I think new tech is still great, I think the issue is the business around that tech has gotten worse in the past decade

[–] [email protected] 59 points 1 day ago* (last edited 1 day ago) (6 children)

Agree. 15+ years ago tech was developed for the tech itself, and it was simply ran as a service, usually for profit.

Now there's too much corporate pressure on monetizing every single aspect, so the tech ends up being bogged down with privacy violations, cookie banners, AI training, and pretty much anything else that gives the owner one extra anual cent per user.

[–] [email protected] 5 points 1 day ago

You know this happened with cars also, until there is a new disruption by a new player or technology - companies are just coasting on their cash cows. Part of the market cycle I guess.

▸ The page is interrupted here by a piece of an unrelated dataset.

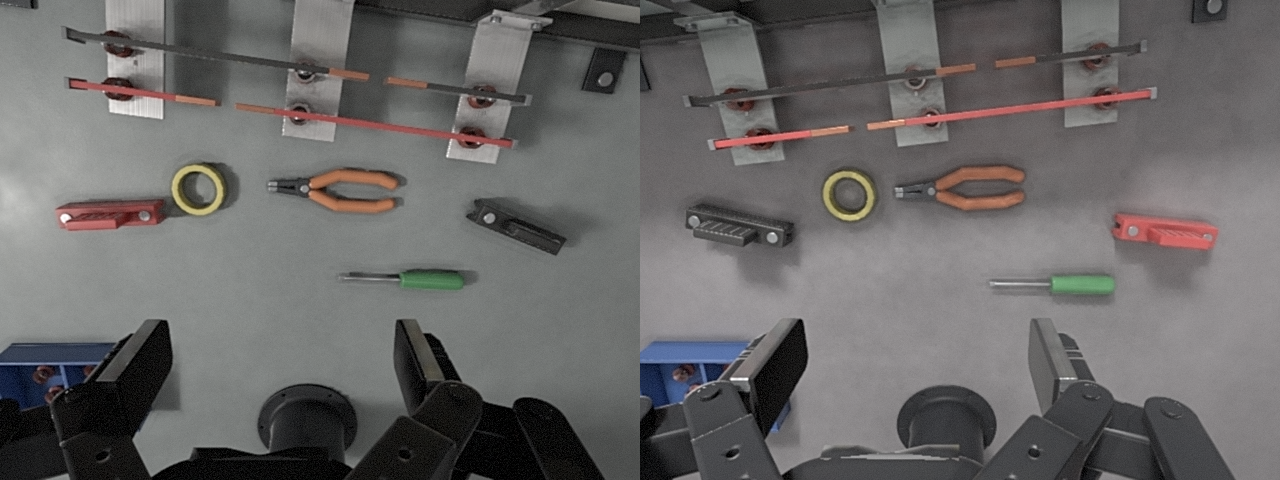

[–] [email protected] 5 points 1 day ago

Lots of the privacy violations already existed, but then the EU legislated first that they had to have a banner vaguely alluding to the fact that they were doing that kind of thing, and later, with GDPR, that they had to give you the option to easily opt-out.

[–] [email protected] 44 points 1 day ago (1 children)

Aka “enshittification”

[–] [email protected] 27 points 1 day ago

Enshittification was always a thing but it has gotten exponentially worse over yhe past decade. Tech used to be run by tech enthusiasts, but now venture capital calls the shot a lot more than they used to.